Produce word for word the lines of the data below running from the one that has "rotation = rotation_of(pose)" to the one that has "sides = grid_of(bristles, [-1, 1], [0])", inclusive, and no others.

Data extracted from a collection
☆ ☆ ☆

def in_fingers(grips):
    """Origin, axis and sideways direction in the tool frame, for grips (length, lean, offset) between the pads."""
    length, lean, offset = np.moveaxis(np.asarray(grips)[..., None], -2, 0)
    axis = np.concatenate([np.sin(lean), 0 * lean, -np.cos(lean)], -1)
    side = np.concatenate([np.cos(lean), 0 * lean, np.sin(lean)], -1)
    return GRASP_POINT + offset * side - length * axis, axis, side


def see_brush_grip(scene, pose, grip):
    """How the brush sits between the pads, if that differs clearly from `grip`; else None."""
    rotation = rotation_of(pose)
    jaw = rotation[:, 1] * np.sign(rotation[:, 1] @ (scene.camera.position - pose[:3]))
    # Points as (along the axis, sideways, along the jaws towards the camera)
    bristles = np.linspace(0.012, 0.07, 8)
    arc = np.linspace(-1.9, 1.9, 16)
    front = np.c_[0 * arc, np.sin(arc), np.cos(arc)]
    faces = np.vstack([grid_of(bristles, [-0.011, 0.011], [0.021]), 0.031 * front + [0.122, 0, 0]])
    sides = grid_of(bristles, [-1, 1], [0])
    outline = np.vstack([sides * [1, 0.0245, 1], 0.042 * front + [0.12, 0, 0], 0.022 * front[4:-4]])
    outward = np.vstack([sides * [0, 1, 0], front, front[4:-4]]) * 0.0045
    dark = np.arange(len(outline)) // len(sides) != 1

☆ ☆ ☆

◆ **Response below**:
    rotation = rotation_of(pose)
    jaw = rotation[:, 1] * np.sign(rotation[:, 1] @ (scene.camera.position - pose[:3]))
    # Points as (along the axis, sideways, along the jaws towards the camera)
    bristles = np.linspace(0.012, 0.07, 8)
    arc = np.linspace(-1.9, 1.9, 16)
    front = np.c_[0 * arc, np.sin(arc), np.cos(arc)]
    faces = np.vstack([grid_of(bristles, [-0.011, 0.011], [0.021]), 0.031 * front + [0.122, 0, 0]])
    sides = grid_of(bristles, [-1, 1], [0])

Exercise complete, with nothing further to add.